A federal judge sentenced Theranos founder Elizabeth Holmes to 11 years and three months in prison for defrauding investors in her now-defunct blood-testing startup that was once valued at $9 billion.
In San Jose, California, U.S. District Judge Edward Davila sentenced Holmes, 38, on three counts of investor fraud and one count of conspiracy after a jury convicted her last January following a trial spanning three months. The prosecution had recommended a sentence of 15 years in prison, while the defense had urged the judge to impose no prison time.
Holmes, dressed in a dark blouse and black skirt, hugged her parents and her partner after the sentence was handed down.
During the sentencing hearing, Holmes cried as she said she was “devastated” by her failures and would have done many things differently if she had the chance.
“I have felt deep shame for what people went through because I failed them,” Holmes said.

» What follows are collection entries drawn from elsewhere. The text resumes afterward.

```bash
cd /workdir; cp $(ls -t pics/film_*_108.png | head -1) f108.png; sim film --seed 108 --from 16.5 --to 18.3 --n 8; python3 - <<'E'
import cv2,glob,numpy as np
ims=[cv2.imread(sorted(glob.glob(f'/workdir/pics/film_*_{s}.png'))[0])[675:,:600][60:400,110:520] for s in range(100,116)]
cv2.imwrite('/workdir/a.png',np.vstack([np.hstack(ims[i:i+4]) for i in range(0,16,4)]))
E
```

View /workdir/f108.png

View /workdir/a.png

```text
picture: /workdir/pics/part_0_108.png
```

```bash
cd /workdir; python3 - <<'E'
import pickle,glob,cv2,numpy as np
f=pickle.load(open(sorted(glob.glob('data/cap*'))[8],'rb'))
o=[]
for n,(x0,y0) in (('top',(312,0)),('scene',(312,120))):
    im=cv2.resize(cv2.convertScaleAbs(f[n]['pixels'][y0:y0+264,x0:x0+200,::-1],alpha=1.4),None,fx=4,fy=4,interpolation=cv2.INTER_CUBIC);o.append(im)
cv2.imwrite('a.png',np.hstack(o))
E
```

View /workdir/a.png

Before handing down the sentence, Davila called the case “troubling on so many levels,” questioning what motivated Holmes, a “brilliant” entrepreneur, to misrepresent her company to investors.
“This is a fraud case where an exciting venture went forward with great expectations only to be dashed by untruths, misrepresentations, plain hubris and lies,” the judge said.
Davila set an April surrender date for Holmes.
Her lawyers are expected to ask the judge to allow her to remain free on bail during her planned appeal. They are expected to appeal the judge’s decisions to uphold the jury’s conviction of Holmes as well as her sentence at the San Francisco-based 9th U.S. Circuit Court of Appeals.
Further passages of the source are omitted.